Lucky for editors of pop culture rags, terrorists never target their admirers. They know better. Even evil knows the negative value of bad PR.
And it is that knowledge that allows evil, in all its forms, to persist. Cool, by definition, exists as opposition to the boring, an antidote to the traditional things we’ve been instructed by the superficial coolies are laughable. It’s something Rolling Stone has trafficked in for decades. It’s better to be bad and cool than good and uncool.
And in the case of the Boston Bomber, they revealed such ideology for all to see. It diminishes the impact of suffering of others, in the service of succulent novelty. The cool does not provide an excuse for evil; it gives it a bistro to relax and execute its plans.
When you have enablers of evil like RS willingly playing the dupe, you realize how far the cool have come in pushing for our own, inevitable demise.
Rolling Stone has shown us that the philosophy of cool is no longer cool. We have found them out. We’re on to their game and are tired of a scam that sees suffering as a collateral prop for a vacuous ideology. We are no longer suckers for a nice picture. And we have better things to do with our money than spend it on a rag that seeks to explain away evil.
Me, I’m getting a subscri
ption to Cat Fancy. When was the last time a cat blew up anything?
But Rolling Stone isn’t the only guilty party that romanticizes evil. Turn the page, and you’ll find enough to fill a marathon. (That’s called a tease, people.)
SONNETS FOR TSARNAEV
It is the terror that dares you not to speak its name. Yet radical Islam screams it, over and over and over again, often before open firing. It’s just that our media, our academics, our politicians refuse to hear it. To the cowardly cool, terror is just two words: Timothy McVeigh.
Who commits most acts of terror these days? Better not ask that, for you will find the answer to who bombed Boston faster than anyone else (certainly faster than the FBI). And be labeled a bigot faster than Phil Robertson at a GLAAD rally.

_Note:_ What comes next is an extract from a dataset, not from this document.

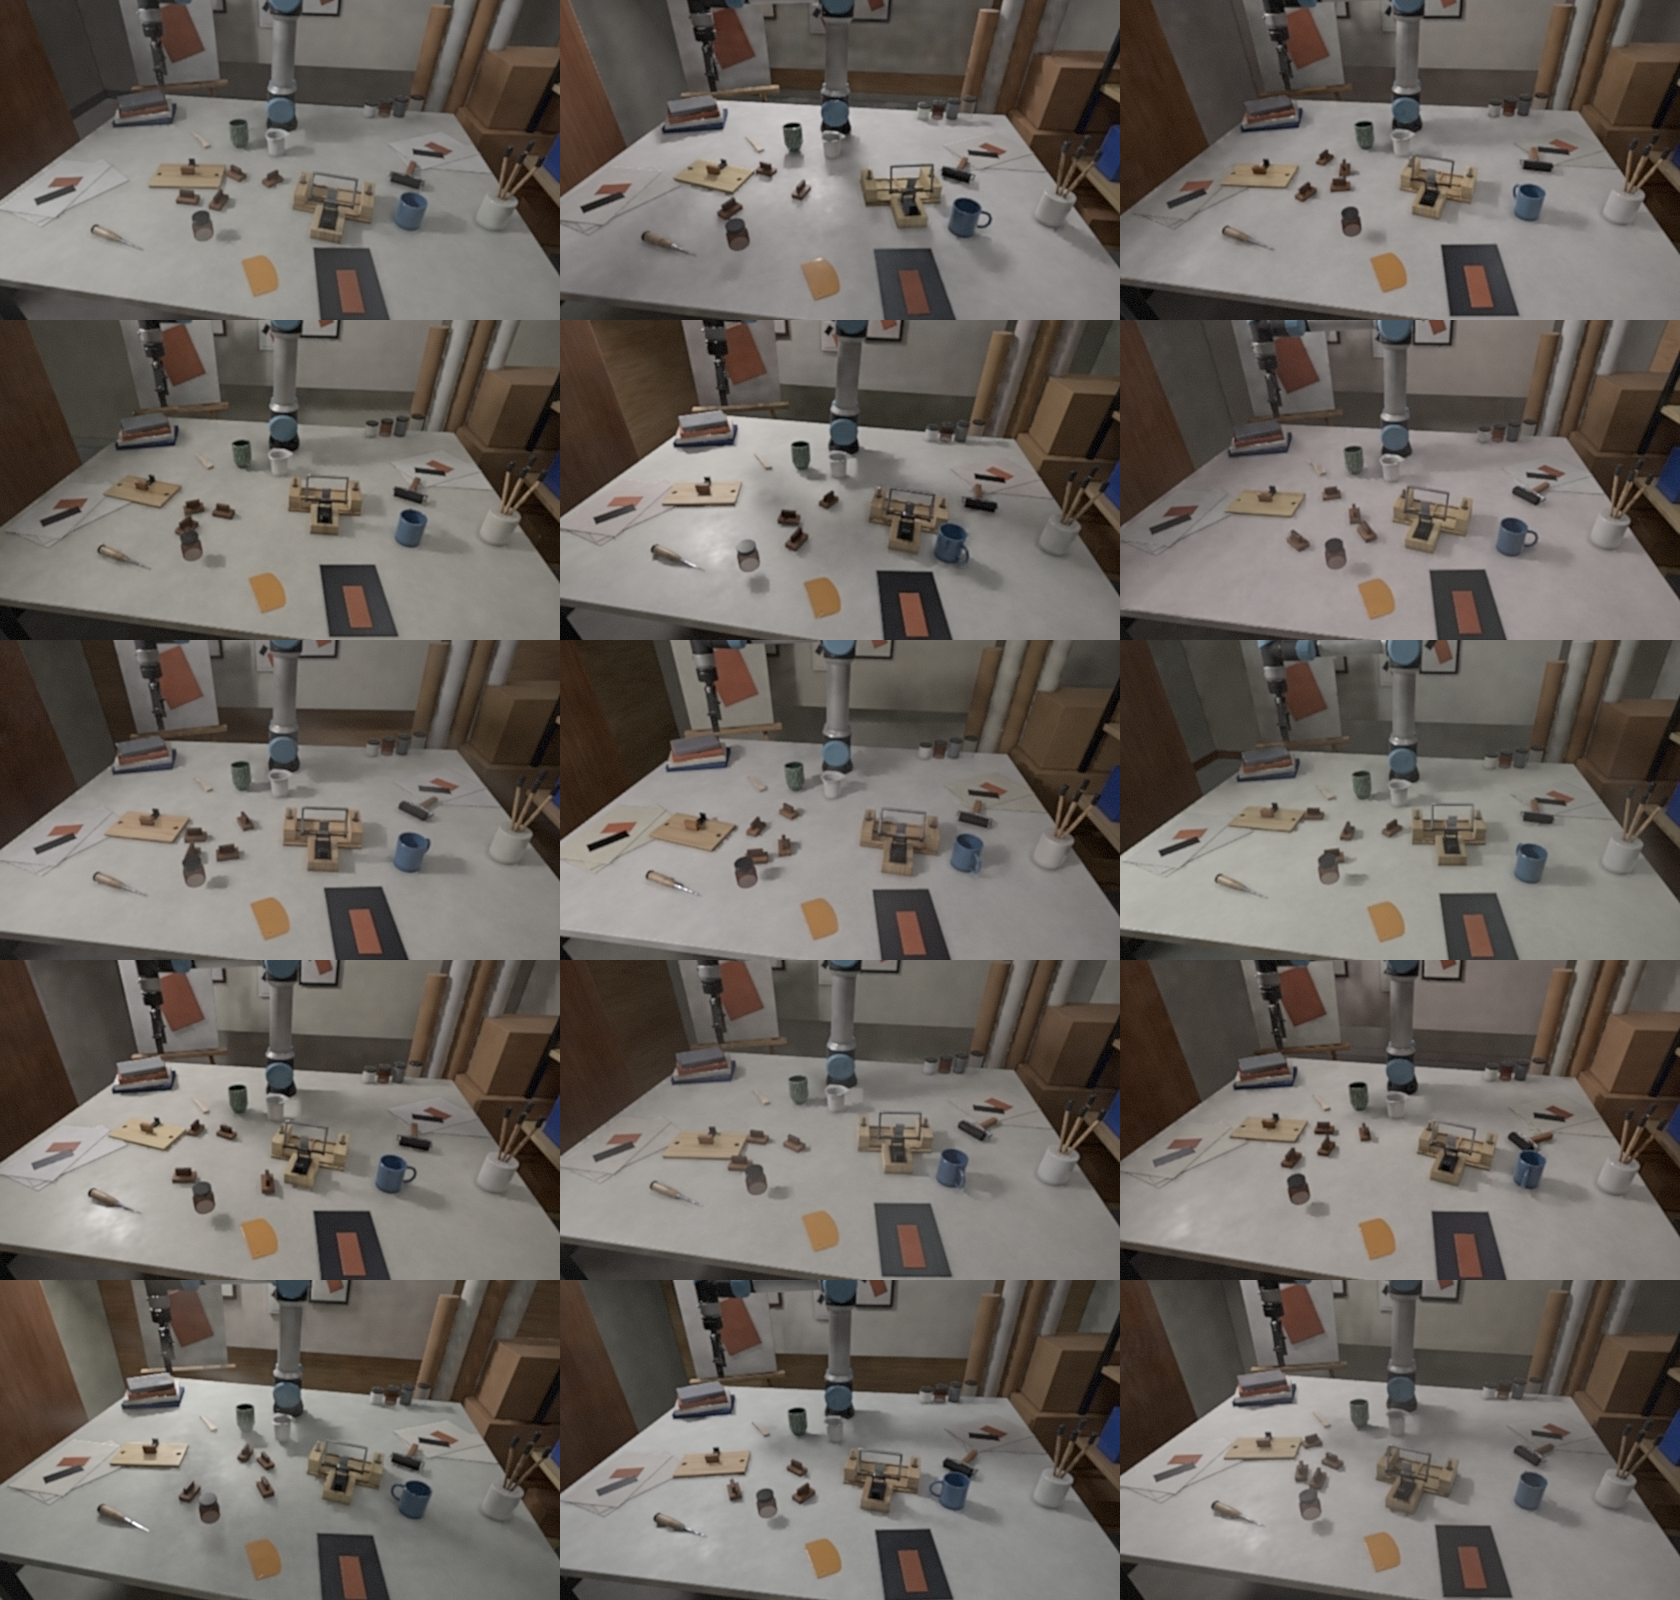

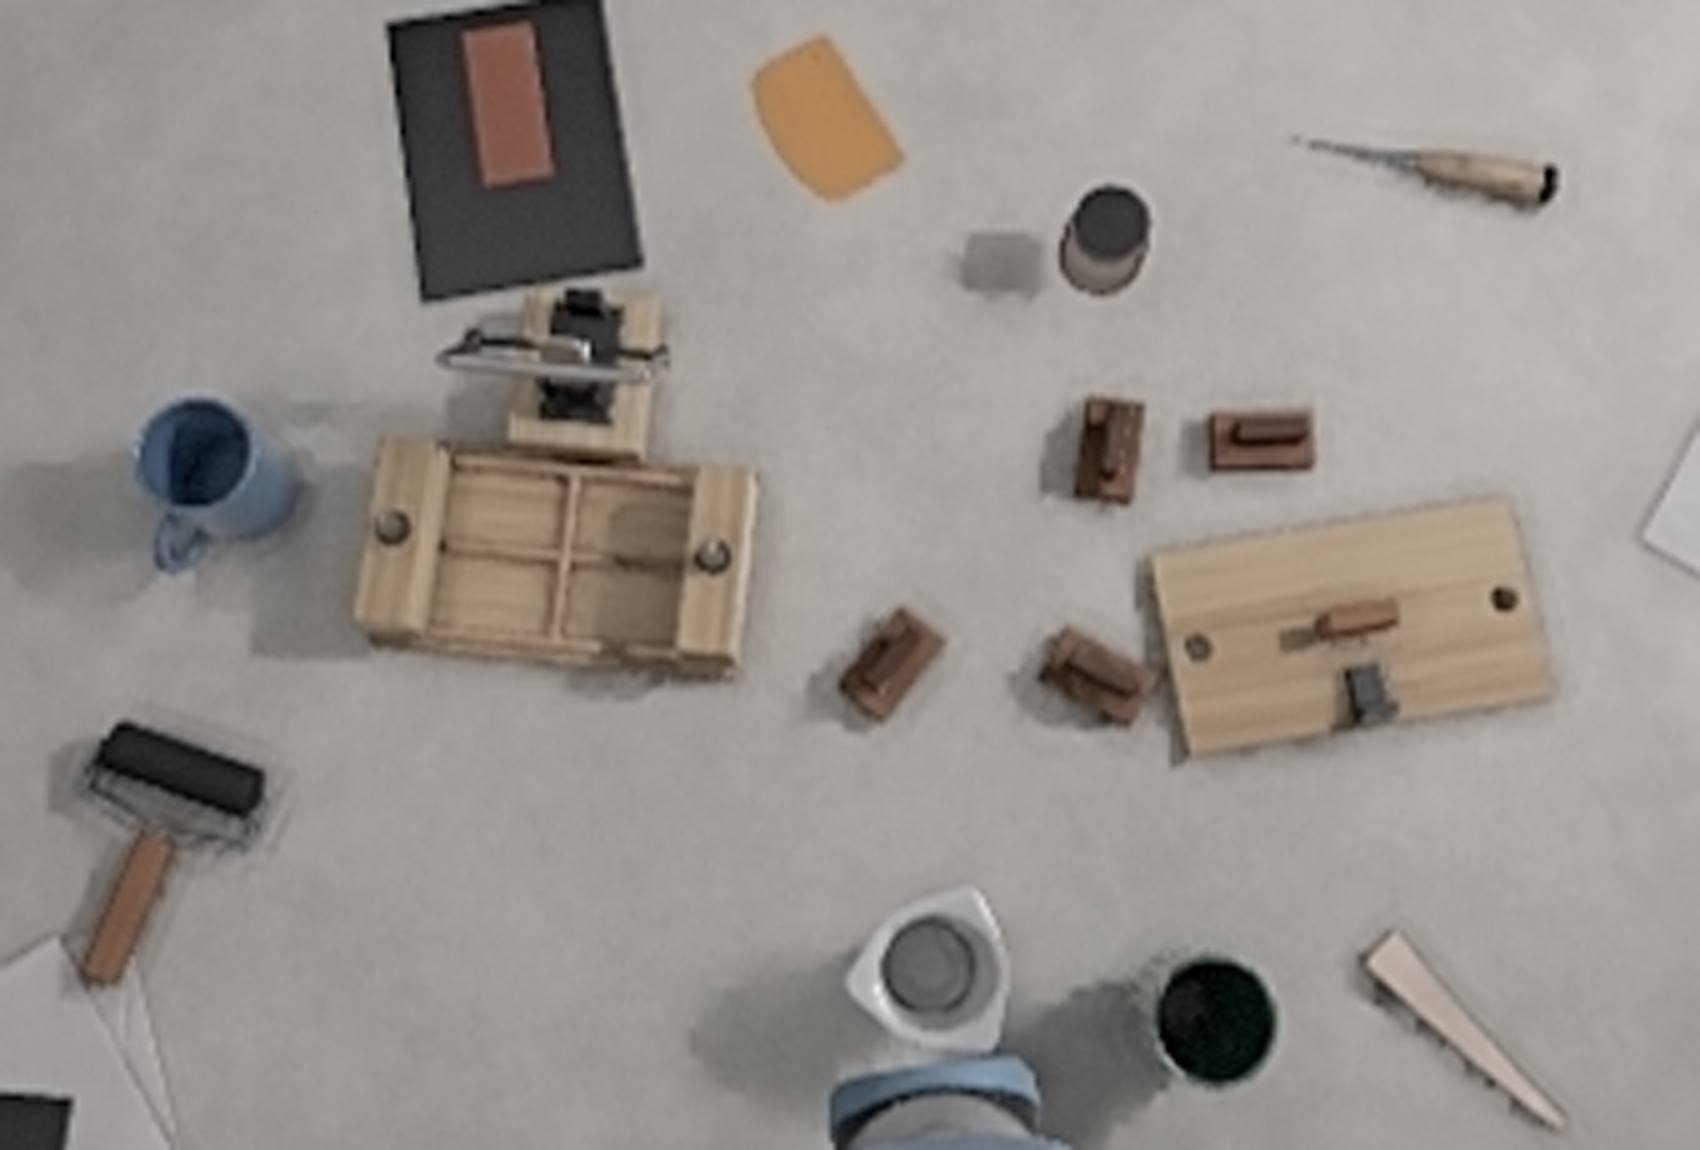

Better to speculate about everything but the radical Muslim elephant in the room.
When terror struck the Boston Marathon on April 15, 2013, the cool sentiment from the cool jackasses in the media and beyond spewed forth like raw sewage—linking the attack to anything but the most obvious truths. Their initial response to terror: to go after people you disagree with politically.
We saw that on April 15, when a slew of journalists, among them Chris Matthews and Nicholas Kristof, did exactly that. (Kristof at least apologized for initially blaming Republicans for the bombing; maybe his bosses at the New York Times thought that was too much even for them.) One anchor named after a wild canine initially linked the bombing to Tax Day; a fat celebrity snidely put it on the Tea Party. And there were those who openly prayed that the killers would be white Americans. At a certain point, even if you get paid to pontificate, you might want to just hold your tongue for maybe a day or so. Or better, a decade or two.